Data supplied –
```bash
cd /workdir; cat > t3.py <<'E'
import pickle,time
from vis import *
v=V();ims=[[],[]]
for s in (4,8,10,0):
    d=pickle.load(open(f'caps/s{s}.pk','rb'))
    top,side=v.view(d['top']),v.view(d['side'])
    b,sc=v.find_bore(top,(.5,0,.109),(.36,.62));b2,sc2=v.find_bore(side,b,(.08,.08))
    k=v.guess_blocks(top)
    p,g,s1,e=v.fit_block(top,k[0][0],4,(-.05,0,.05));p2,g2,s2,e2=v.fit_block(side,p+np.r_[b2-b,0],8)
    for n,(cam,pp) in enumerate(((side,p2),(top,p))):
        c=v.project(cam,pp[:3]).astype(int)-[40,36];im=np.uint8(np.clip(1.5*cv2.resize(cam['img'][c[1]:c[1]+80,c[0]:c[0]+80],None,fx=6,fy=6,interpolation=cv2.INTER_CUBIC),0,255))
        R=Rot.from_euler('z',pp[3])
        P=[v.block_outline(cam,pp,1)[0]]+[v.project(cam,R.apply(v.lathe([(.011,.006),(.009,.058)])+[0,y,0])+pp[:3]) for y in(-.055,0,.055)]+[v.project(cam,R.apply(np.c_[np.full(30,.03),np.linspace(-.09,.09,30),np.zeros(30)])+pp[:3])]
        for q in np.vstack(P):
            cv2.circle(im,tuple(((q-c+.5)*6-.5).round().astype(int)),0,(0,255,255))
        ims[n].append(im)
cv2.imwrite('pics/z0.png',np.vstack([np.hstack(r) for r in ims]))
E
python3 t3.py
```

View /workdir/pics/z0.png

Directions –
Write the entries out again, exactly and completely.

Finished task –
```bash
cd /workdir; cat > t3.py <<'E'
import pickle,time
from vis import *
v=V();ims=[[],[]]
for s in (4,8,10,0):
    d=pickle.load(open(f'caps/s{s}.pk','rb'))
    top,side=v.view(d['top']),v.view(d['side'])
    b,sc=v.find_bore(top,(.5,0,.109),(.36,.62));b2,sc2=v.find_bore(side,b,(.08,.08))
    k=v.guess_blocks(top)
    p,g,s1,e=v.fit_block(top,k[0][0],4,(-.05,0,.05));p2,g2,s2,e2=v.fit_block(side,p+np.r_[b2-b,0],8)
    for n,(cam,pp) in enumerate(((side,p2),(top,p))):
        c=v.project(cam,pp[:3]).astype(int)-[40,36];im=np.uint8(np.clip(1.5*cv2.resize(cam['img'][c[1]:c[1]+80,c[0]:c[0]+80],None,fx=6,fy=6,interpolation=cv2.INTER_CUBIC),0,255))
        R=Rot.from_euler('z',pp[3])
        P=[v.block_outline(cam,pp,1)[0]]+[v.project(cam,R.apply(v.lathe([(.011,.006),(.009,.058)])+[0,y,0])+pp[:3]) for y in(-.055,0,.055)]+[v.project(cam,R.apply(np.c_[np.full(30,.03),np.linspace(-.09,.09,30),np.zeros(30)])+pp[:3])]
        for q in np.vstack(P):
            cv2.circle(im,tuple(((q-c+.5)*6-.5).round().astype(int)),0,(0,255,255))
        ims[n].append(im)
cv2.imwrite('pics/z0.png',np.vstack([np.hstack(r) for r in ims]))
E
python3 t3.py
```

View /workdir/pics/z0.png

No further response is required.